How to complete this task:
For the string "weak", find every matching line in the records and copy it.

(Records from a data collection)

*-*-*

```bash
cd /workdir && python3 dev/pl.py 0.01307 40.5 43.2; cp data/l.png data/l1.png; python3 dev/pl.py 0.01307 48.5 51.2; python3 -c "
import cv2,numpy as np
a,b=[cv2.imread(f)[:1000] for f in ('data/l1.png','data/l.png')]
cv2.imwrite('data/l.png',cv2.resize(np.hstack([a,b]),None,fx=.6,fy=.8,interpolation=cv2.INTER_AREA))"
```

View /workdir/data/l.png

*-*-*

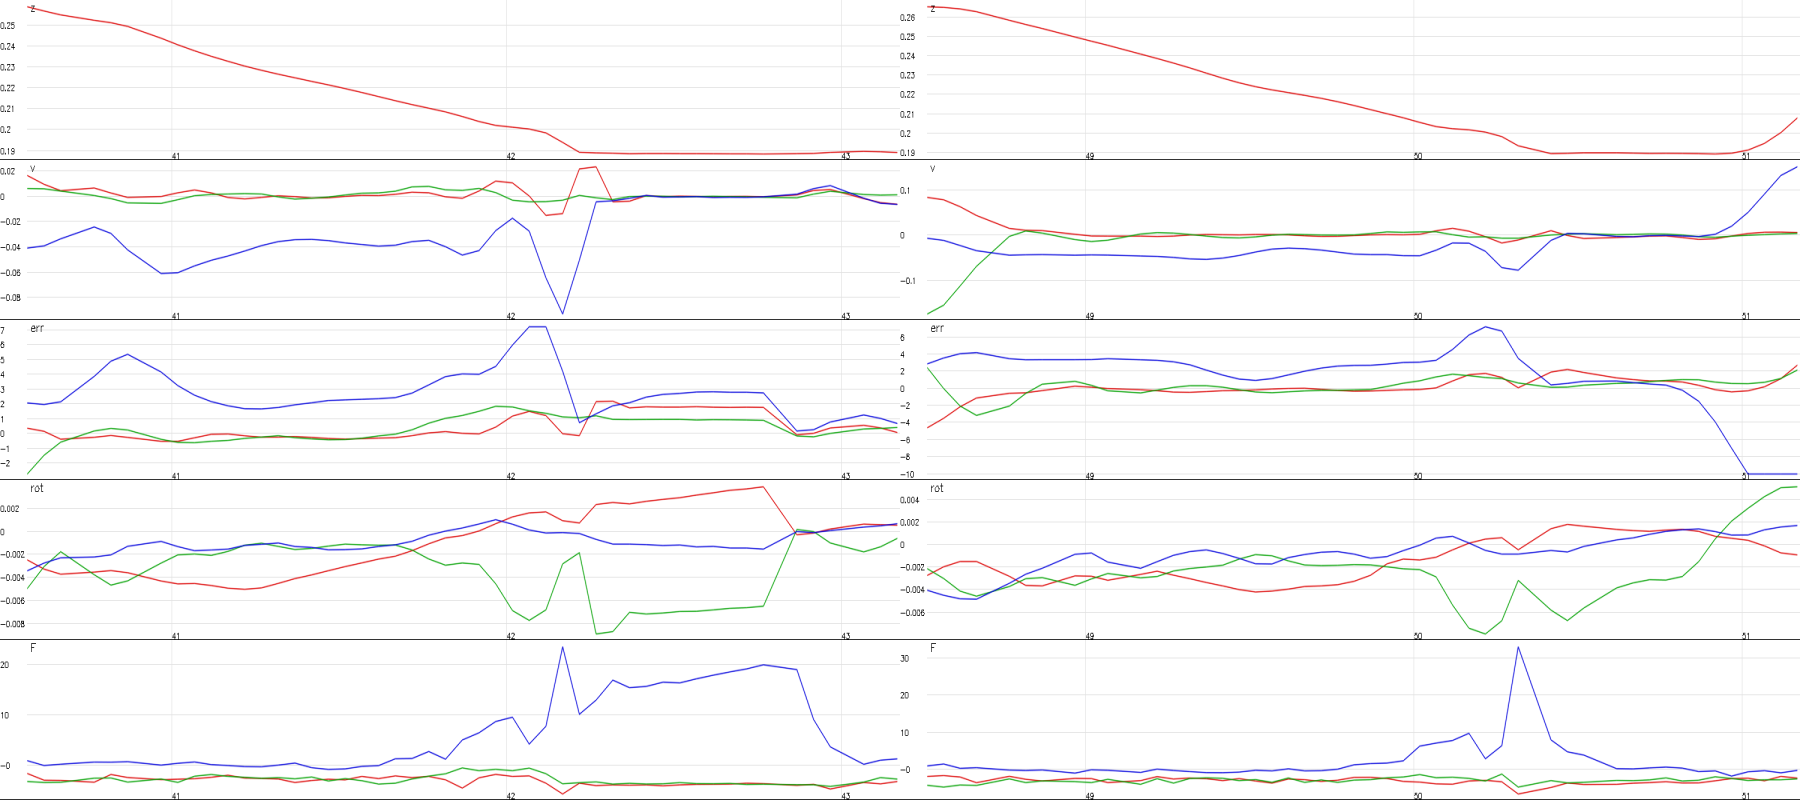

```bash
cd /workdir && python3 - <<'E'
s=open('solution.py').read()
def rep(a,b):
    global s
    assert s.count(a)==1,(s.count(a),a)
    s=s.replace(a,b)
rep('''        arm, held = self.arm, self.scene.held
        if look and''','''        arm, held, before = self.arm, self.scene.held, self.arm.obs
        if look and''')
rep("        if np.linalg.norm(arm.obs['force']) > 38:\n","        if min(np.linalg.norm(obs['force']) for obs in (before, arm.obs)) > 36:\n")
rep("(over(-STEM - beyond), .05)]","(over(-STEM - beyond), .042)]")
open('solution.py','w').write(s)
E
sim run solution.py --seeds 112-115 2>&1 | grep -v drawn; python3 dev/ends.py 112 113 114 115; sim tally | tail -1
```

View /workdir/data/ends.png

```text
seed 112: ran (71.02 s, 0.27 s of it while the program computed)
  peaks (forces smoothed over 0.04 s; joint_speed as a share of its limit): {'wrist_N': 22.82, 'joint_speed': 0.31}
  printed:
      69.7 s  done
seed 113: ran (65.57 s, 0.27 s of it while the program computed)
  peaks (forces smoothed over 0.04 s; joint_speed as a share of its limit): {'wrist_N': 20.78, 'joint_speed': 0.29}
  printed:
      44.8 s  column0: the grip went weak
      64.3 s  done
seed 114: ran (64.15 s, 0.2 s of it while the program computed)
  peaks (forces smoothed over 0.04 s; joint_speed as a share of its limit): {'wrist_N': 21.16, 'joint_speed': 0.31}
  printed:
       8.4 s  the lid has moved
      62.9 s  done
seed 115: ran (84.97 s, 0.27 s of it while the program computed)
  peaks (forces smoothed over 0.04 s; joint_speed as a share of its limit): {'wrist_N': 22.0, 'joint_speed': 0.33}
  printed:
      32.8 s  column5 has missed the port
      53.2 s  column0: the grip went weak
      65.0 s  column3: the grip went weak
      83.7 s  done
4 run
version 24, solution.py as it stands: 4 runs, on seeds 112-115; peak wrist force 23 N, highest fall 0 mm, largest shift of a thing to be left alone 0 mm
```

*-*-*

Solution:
      44.8 s  column0: the grip went weak
      53.2 s  column0: the grip went weak
      65.0 s  column3: the grip went weak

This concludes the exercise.